Gentlemen, Some Light Venting Music, If You Please

10:39 pm chaplin, earthquake, illness, unemployment, whining 4 Comments

I am tired of a few things right about now:

  • unemployment
  • being worried about my cat being sick
  • my cat actually being sick
  • my wireless router constantly flaking on me
  • falling back into my natural sleep pattern of 2am-9am
  • having to adjust to my new orthotics
  • having to get out of the pool while I still have a ton of energy because there’s a line
  • being so stressed I still have a ton of energy after swimming 2.5km
  • not having a job
  • the fact that I’m grinding my teeth when I’m awake now
  • my unemployment check being late
  • the entire female reproductive process and all the joy it entails
  • the four walls of my apartment
  • little earthquakes causing petrifying fear of bigger ones
  • having to constantly rejigger the numbers of when, exactly, I’m going to go broke
  • the continuing need for physical therapy exercises on my bad foot.
  • needing a goddamn job.

Some of these won’t be changing any time soon, but the current combination is quickly turning me into a complete fucking crazy person.

A Sunday Night Wake-Up

9:15 pm earthquake, L.A. No Comments

That was definitely the most intense earthquake I’ve felt – a 5.0 in Inglewood, lasting quite a bit longer than the last few little wobbles we’ve had.

It lasted juuuust long enough for me to be worried it was the beginning of a larger quake. People closer to the epicenter had stuff knocked off their shelves, but it didn’t even knock out my wireless internet, which has been incredibly finicky lately.

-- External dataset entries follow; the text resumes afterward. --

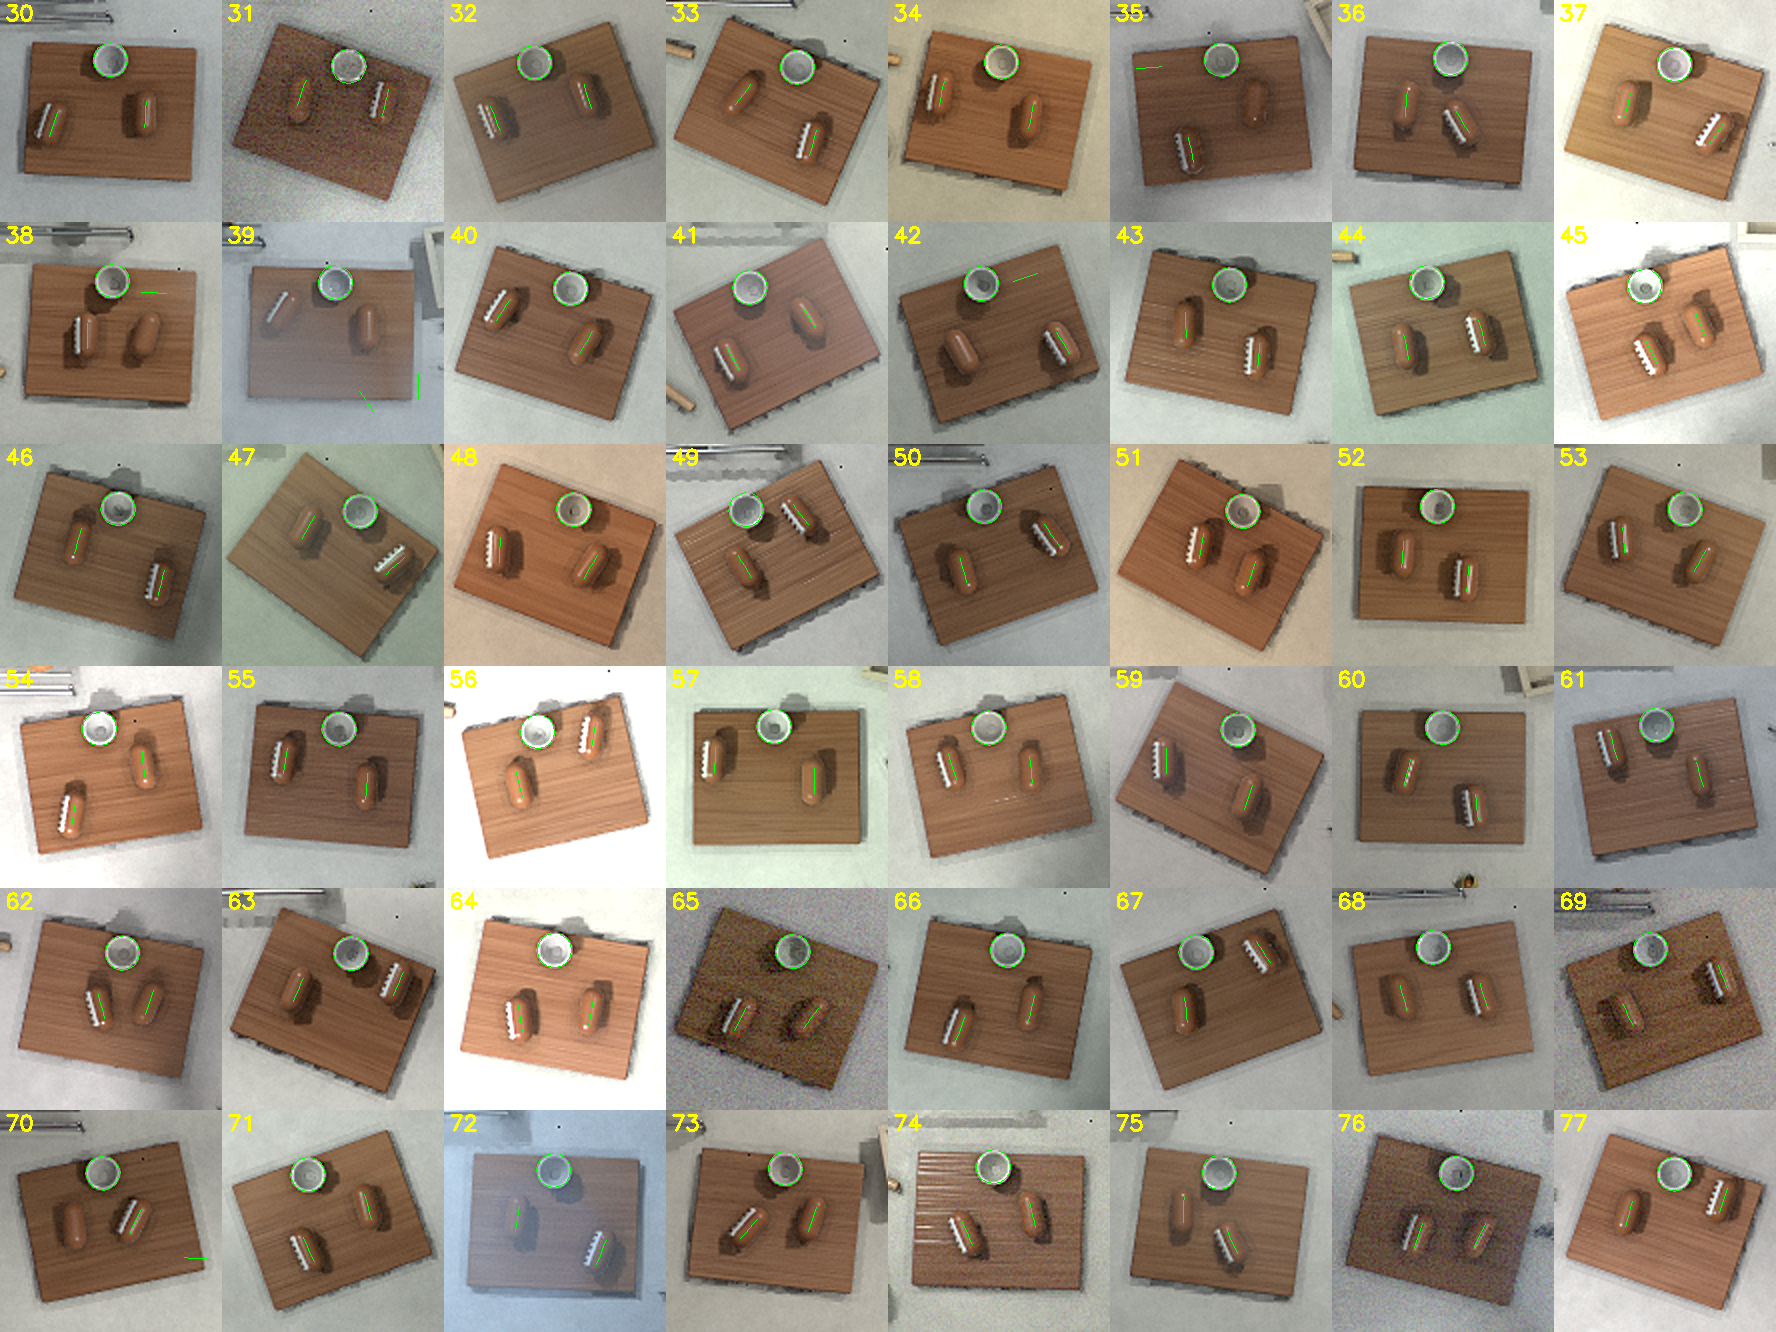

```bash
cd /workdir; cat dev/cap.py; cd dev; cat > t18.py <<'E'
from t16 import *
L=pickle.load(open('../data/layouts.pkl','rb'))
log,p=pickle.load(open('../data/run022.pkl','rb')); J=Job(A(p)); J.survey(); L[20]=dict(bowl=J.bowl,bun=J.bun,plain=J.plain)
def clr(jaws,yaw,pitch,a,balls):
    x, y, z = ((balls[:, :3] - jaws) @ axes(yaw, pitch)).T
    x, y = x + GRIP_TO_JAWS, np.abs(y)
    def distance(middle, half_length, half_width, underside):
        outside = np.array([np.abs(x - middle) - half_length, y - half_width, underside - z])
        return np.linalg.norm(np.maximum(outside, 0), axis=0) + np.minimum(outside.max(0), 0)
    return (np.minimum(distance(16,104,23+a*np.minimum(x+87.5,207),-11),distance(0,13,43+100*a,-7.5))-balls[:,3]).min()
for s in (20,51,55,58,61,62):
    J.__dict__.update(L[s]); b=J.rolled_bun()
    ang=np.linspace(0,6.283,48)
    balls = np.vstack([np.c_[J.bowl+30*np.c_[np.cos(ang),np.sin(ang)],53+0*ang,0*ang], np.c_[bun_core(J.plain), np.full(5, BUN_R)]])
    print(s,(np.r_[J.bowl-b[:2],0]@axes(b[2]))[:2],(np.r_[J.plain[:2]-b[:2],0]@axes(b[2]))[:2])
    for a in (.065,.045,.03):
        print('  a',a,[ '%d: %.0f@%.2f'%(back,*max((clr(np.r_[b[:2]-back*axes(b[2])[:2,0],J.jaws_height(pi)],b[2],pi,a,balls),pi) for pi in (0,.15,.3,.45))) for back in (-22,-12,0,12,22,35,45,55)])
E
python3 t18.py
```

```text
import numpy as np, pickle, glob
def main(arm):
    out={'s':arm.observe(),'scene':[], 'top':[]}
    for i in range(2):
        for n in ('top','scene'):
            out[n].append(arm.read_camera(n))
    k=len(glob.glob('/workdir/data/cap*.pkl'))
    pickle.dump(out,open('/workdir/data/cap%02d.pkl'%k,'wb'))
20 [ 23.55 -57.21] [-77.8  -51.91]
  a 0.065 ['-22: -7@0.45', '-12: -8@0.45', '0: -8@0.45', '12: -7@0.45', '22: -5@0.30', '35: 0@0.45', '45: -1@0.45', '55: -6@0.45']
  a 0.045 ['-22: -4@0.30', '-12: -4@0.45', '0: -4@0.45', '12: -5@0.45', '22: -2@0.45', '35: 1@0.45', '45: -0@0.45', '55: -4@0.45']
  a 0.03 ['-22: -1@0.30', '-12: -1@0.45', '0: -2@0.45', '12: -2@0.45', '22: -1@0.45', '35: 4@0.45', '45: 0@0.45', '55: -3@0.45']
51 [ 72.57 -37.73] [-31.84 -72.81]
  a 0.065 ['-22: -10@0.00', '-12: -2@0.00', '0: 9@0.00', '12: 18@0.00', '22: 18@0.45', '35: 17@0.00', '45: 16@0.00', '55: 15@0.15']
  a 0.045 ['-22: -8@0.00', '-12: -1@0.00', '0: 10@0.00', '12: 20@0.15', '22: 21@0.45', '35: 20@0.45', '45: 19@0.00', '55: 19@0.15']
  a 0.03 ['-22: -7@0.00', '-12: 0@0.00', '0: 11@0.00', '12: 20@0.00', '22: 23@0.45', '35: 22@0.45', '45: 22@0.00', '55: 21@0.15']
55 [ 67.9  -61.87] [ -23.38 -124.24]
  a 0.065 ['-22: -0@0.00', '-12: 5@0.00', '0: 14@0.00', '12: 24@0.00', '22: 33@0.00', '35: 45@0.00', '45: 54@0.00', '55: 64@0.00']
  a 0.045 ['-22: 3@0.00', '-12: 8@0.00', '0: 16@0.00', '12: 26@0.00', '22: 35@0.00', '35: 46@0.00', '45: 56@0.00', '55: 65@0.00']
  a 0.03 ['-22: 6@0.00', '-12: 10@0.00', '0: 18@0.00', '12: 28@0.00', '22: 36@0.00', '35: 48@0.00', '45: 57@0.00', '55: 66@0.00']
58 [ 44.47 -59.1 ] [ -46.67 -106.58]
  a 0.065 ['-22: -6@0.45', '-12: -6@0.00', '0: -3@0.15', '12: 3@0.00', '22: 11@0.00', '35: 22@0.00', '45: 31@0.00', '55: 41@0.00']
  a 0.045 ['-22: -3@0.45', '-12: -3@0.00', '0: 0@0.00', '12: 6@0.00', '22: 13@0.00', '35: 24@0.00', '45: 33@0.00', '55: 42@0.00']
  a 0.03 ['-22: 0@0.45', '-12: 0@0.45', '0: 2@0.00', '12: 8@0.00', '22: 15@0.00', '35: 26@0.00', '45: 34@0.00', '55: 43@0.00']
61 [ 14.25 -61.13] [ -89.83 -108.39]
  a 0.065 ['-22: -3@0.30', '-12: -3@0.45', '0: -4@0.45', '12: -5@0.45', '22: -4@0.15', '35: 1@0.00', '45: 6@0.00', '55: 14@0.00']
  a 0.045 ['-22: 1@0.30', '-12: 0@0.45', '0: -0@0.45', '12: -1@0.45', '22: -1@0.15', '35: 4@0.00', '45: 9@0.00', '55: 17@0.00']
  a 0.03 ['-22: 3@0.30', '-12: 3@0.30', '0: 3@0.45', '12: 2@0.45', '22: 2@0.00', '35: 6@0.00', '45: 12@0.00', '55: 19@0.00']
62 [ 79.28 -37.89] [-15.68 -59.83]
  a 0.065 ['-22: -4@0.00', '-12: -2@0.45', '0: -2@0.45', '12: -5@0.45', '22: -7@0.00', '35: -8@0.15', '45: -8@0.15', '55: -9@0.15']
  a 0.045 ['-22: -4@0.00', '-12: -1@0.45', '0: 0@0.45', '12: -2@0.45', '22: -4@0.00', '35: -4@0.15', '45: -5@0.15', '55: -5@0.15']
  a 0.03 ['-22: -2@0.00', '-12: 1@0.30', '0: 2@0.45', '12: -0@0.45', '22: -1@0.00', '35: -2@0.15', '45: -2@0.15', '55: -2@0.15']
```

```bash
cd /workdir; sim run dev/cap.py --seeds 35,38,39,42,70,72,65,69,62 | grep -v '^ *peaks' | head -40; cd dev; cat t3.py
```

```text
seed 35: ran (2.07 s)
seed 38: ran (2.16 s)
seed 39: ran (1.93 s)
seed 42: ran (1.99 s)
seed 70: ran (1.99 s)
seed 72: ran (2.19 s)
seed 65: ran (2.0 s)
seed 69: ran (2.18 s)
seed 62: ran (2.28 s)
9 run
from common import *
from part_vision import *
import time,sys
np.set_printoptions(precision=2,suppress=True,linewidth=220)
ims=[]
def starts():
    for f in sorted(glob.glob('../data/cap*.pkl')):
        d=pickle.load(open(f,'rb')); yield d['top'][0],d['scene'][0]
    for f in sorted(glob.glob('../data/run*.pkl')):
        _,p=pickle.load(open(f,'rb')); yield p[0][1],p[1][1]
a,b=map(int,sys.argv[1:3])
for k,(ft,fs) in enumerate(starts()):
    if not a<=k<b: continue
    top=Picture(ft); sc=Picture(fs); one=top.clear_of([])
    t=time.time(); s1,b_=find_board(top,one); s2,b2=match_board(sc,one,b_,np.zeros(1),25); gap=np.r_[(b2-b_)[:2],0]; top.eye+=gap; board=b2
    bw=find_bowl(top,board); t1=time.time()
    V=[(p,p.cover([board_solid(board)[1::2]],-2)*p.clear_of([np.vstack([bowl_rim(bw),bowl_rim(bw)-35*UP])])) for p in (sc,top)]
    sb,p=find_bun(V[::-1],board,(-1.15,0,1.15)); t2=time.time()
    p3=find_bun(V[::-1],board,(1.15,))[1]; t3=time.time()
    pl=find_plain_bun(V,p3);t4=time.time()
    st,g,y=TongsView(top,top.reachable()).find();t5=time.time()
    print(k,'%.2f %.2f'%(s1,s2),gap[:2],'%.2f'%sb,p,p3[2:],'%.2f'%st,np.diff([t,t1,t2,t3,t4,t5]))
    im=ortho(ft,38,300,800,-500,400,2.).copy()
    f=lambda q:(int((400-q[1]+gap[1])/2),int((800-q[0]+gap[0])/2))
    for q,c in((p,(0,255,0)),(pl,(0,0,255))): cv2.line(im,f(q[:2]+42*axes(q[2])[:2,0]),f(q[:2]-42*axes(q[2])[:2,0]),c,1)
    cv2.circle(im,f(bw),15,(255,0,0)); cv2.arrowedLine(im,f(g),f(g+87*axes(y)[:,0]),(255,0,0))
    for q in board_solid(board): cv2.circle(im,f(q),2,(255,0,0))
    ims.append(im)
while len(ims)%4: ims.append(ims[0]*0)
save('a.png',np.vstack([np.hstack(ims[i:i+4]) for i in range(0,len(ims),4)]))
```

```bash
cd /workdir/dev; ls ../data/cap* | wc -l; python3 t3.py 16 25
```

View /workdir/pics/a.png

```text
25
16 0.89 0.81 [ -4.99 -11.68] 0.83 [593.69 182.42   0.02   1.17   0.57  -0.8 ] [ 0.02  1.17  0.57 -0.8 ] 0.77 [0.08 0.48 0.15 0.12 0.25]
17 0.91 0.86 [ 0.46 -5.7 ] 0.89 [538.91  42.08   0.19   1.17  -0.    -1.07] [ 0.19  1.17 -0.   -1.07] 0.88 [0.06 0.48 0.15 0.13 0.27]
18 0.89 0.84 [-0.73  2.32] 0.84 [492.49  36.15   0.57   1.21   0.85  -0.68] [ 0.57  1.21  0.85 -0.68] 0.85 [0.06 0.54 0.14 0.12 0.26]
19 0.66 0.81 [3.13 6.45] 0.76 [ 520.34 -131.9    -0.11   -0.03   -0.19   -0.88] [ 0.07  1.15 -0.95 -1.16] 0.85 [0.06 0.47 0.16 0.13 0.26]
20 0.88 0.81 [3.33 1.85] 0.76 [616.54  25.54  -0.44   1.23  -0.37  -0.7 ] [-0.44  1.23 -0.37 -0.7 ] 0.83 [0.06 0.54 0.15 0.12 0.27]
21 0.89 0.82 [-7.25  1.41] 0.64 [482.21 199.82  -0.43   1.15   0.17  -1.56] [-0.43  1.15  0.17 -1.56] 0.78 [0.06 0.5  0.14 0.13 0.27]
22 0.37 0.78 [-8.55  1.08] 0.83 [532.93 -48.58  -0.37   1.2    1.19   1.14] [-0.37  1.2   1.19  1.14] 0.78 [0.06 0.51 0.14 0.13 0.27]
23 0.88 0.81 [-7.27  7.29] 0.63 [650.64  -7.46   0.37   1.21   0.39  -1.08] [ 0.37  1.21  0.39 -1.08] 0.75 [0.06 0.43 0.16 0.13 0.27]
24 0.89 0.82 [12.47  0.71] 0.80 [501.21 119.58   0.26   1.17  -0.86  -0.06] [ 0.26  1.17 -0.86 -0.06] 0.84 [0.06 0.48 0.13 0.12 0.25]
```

Chaplin was duly unimpressed, sleeping through the entire incident. I will probably be jumpy every time someone so much as slams a door for the next few days.

Whee!

12:49 am earthquake, work No Comments

There was a nice little shake tonight while I was at the office.

At first I thought I was finally going completely batshit from lack of sleep, but then our Production Designer (who feels every little shake in his office for some reason) ran out going, “Did you guys feel it?!”

The best way to describe the feeling of being in a small to moderate earthquake is that it feels like you’re suddenly sitting on top of a bowl of Jello. Everything gets real wobbly for a minute, and then all is still again.

We participated in the California hobby of the Post-Earthquake Pool (everyone tries to guess the magnitude and location), and one of the bigwigs managed to hit the magnitude right on the nose, a feat for which he was justly proud.

Anyway, fun little 4.5 in San Bernadino. There was apparently an aftershock

California Says, “Welcome Home!”

11:55 am earthquake, L.A. No Comments

Yep, I felt that.

Eep

7:49 pm earthquake, scary No Comments

I will worship whatever god or gods I need to, I will even sacrifice a goat on the tarmac if need be, but I really hope that what’s been happening in Indonesia over the last few days doesn’t happen in L.A. while I’m still alive to have it scare the shit out of me.

Reading the list of Ricther scale measurements is like looking at a gymnastics score: 8.4, 7.8, 8.1, 6.2… TEN aftershocks between 5 and 6 on top of all that.

Seriously, yikes.

Quake 1

9:03 am earthquake, L.A. No Comments

I felt my first earthquake last night.

I will say, I didn’t really realize it was a quake at the time. There was a big jolt and then a little residual shaking, and I figured someone had just dropped something heavy on the stairs.

This is partly because the last time I felt my bed shaking in the middle of the night and thought it was a quake, I looked up I saw Chaplin vigorously licking his own ass on the other end of the bed. So I figured this was some similarly silly explanation.

There was also very little knocked over. The only thing that I recall being out of place this morning was a shower squeegee that fell from its perch into the shower.

But when I came in, everyone was talking about how they felt the quake in the middle of the night (member of the accounting team: “I thought, ah hell, am I going to have to get out of bed?”).

I’m just glad the first quake I felt wasn’t some huge Northridge-level quake, but a relatively lame one. Although I’m sure I’ll now be shouting “QUAKE!” and sprinting to the nearest doorframe every time a big truck drives by for the next couple of weeks.